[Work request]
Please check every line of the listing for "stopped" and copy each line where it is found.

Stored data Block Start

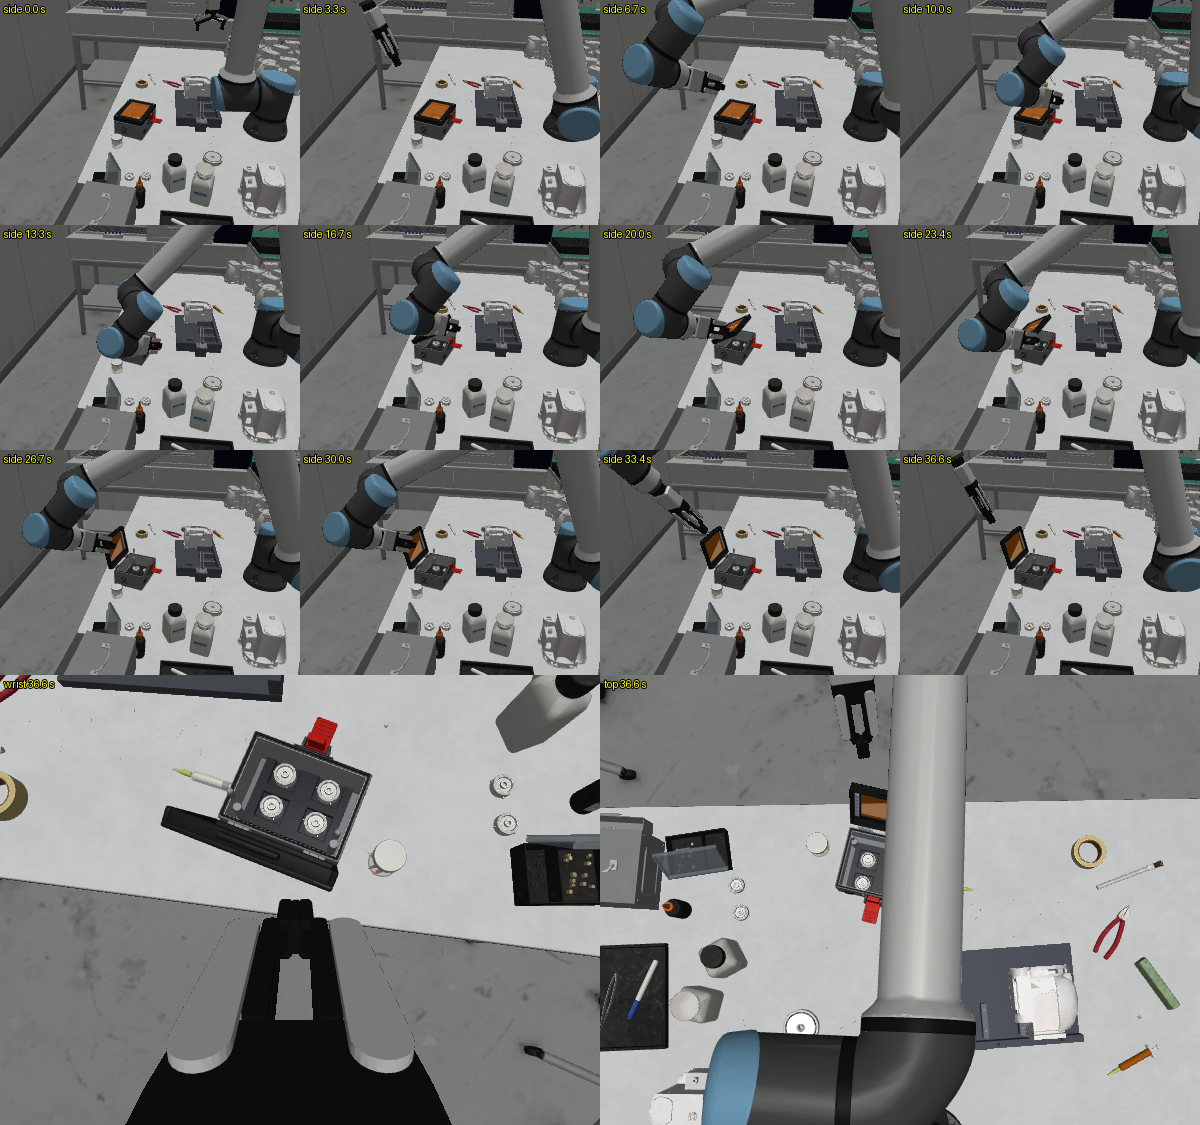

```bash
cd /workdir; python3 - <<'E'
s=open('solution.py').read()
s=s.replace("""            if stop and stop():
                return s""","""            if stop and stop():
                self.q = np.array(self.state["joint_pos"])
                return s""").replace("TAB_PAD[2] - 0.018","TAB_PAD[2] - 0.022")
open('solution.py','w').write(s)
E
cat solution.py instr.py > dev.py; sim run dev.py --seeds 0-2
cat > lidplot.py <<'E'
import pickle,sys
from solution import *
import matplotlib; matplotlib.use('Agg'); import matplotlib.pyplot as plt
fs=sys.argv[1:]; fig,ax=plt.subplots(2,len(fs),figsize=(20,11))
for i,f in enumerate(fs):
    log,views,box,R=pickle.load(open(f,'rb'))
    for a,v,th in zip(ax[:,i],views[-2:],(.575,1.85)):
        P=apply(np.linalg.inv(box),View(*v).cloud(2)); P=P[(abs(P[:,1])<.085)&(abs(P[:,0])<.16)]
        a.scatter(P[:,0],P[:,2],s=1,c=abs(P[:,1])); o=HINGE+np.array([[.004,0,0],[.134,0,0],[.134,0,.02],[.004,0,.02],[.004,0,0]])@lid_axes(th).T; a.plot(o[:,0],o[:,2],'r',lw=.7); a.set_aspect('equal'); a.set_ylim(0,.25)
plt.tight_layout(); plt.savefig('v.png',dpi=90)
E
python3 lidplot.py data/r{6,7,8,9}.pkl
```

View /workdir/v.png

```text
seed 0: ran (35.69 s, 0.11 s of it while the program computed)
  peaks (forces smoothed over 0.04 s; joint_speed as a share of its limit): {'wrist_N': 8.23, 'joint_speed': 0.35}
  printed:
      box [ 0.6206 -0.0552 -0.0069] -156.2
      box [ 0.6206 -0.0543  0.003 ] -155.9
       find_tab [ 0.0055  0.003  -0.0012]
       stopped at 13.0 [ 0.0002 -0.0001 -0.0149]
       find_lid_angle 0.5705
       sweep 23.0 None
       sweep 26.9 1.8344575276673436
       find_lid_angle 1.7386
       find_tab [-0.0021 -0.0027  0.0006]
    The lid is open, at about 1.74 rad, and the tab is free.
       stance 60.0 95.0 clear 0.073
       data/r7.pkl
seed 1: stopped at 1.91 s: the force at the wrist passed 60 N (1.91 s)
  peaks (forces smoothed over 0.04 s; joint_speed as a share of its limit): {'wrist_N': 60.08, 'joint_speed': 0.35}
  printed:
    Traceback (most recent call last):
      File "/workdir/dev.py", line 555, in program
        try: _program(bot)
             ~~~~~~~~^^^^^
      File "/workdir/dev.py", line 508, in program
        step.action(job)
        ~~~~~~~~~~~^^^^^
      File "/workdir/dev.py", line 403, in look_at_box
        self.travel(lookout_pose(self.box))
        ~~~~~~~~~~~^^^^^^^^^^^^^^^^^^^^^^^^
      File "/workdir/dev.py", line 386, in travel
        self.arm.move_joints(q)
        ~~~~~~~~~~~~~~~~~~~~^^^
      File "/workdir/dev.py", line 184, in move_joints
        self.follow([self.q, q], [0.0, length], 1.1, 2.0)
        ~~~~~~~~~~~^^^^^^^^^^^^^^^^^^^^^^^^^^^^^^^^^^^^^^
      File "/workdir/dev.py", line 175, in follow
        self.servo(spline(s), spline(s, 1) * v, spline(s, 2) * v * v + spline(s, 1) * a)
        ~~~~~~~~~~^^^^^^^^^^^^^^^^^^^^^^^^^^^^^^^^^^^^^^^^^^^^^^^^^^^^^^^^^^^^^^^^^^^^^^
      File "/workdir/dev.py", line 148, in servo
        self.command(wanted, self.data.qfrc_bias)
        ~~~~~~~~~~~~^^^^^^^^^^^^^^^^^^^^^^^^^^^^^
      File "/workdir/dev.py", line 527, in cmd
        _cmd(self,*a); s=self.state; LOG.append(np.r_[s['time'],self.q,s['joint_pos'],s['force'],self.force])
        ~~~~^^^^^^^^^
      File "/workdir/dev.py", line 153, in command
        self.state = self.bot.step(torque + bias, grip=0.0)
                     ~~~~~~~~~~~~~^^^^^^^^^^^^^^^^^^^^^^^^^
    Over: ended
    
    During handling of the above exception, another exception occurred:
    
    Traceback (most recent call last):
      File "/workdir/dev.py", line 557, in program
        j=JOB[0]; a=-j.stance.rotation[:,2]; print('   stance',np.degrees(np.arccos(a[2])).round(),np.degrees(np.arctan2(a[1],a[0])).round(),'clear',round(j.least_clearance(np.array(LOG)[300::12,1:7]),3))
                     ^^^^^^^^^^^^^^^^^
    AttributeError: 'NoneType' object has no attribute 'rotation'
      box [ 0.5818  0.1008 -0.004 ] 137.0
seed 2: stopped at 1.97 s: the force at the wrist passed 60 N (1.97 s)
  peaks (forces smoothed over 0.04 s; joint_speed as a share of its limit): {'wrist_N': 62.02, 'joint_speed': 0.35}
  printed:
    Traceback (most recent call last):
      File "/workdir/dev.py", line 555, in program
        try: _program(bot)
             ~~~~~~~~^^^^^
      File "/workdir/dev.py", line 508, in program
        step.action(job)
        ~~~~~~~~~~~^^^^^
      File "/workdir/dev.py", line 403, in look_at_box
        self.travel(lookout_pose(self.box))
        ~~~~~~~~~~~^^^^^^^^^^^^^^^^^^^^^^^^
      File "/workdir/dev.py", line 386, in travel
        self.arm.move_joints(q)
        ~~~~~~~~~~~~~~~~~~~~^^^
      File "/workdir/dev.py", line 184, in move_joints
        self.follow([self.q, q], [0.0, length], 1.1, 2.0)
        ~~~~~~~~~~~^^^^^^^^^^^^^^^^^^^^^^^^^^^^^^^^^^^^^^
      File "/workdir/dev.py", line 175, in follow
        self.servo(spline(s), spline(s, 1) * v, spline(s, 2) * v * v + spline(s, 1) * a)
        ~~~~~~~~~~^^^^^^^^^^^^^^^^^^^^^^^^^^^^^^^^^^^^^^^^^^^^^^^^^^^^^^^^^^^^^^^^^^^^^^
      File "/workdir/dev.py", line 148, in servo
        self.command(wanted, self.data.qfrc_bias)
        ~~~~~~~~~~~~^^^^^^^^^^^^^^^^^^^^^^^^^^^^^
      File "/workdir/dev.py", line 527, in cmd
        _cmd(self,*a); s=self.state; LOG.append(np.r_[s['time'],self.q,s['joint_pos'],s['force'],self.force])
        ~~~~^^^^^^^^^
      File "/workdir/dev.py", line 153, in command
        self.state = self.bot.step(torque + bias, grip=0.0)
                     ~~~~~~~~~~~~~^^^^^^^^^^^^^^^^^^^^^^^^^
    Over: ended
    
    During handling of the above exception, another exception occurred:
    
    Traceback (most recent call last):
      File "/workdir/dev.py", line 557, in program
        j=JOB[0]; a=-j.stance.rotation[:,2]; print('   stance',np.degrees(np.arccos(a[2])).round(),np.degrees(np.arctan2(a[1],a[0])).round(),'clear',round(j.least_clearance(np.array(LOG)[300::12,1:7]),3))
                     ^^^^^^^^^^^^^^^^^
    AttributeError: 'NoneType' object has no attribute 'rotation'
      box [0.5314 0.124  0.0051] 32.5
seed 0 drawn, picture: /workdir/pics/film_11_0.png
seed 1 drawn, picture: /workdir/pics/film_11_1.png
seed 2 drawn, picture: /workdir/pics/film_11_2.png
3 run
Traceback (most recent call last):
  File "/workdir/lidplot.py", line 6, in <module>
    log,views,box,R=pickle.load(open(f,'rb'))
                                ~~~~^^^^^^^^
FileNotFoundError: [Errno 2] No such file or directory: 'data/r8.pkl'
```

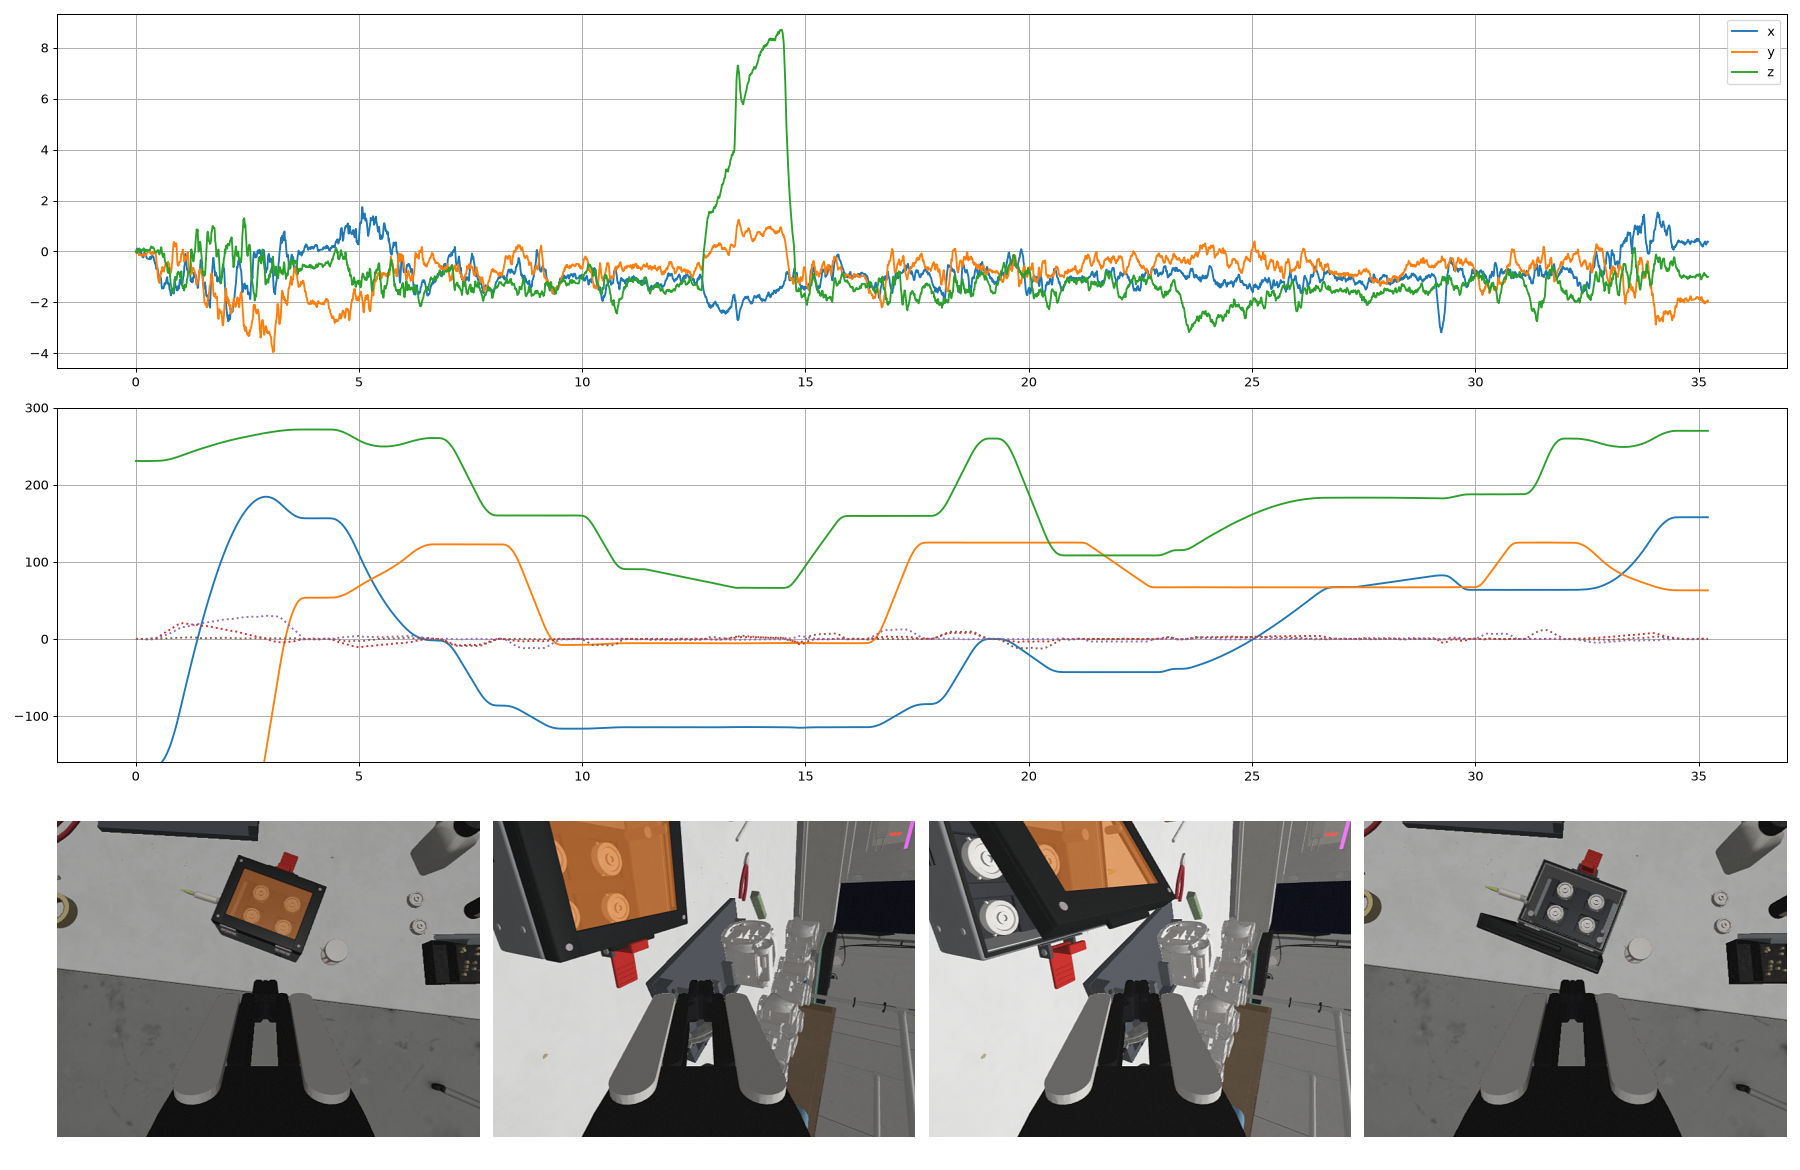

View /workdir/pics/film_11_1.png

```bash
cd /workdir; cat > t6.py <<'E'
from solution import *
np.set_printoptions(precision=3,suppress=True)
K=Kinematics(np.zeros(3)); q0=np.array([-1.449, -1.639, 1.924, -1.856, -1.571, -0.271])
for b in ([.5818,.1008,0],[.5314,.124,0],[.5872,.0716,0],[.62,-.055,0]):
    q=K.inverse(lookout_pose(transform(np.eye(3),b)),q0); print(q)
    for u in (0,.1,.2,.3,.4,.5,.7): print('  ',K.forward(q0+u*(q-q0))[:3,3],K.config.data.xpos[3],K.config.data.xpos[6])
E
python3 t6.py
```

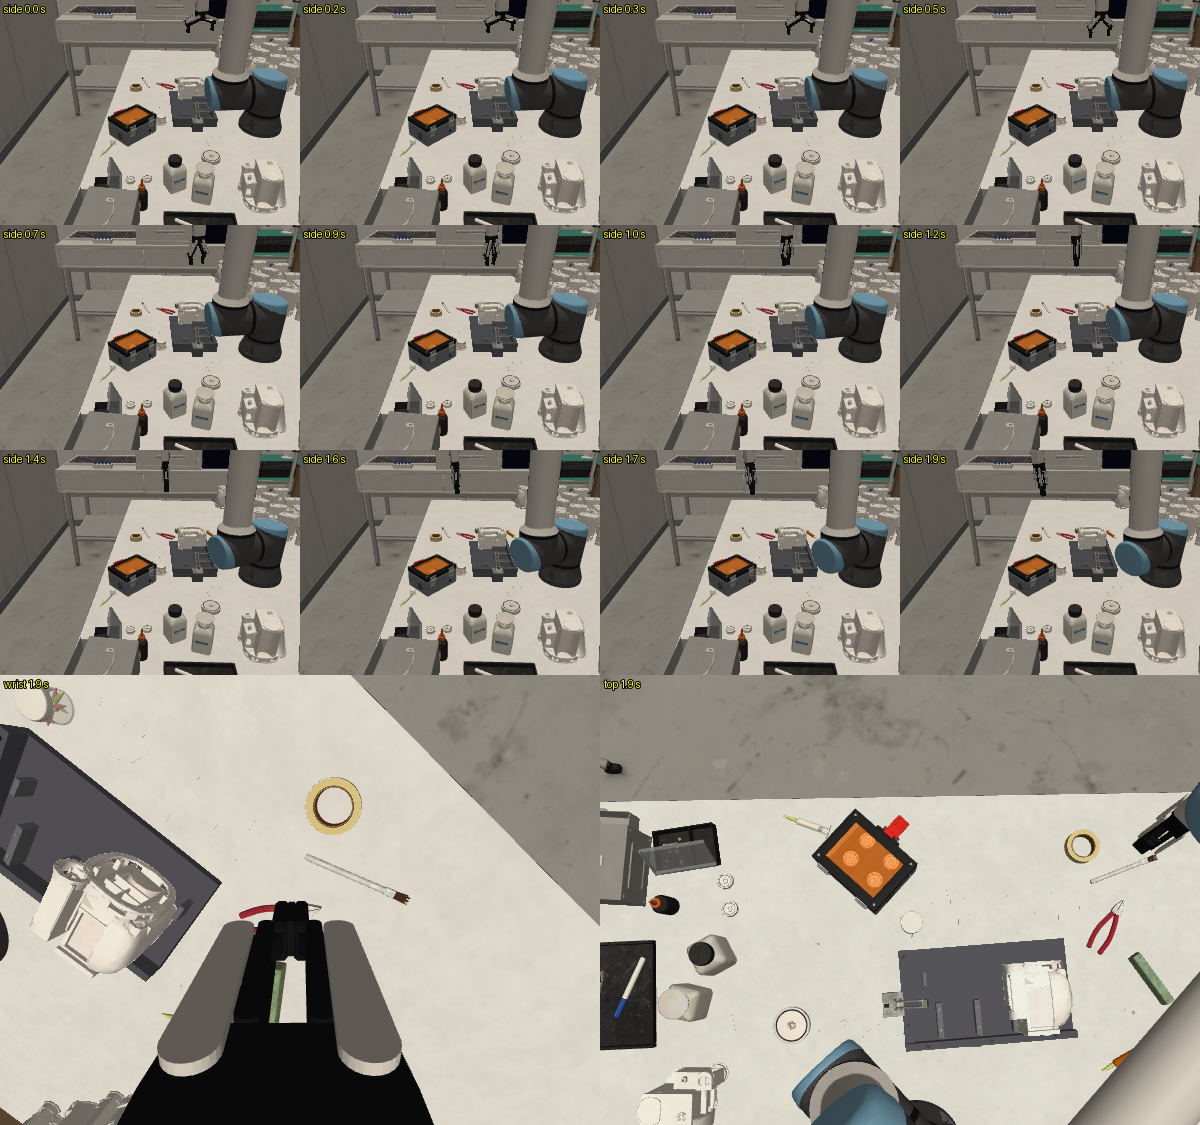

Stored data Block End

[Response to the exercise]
       stopped at 13.0 [ 0.0002 -0.0001 -0.0149]
seed 1: stopped at 1.91 s: the force at the wrist passed 60 N (1.91 s)
seed 2: stopped at 1.97 s: the force at the wrist passed 60 N (1.97 s)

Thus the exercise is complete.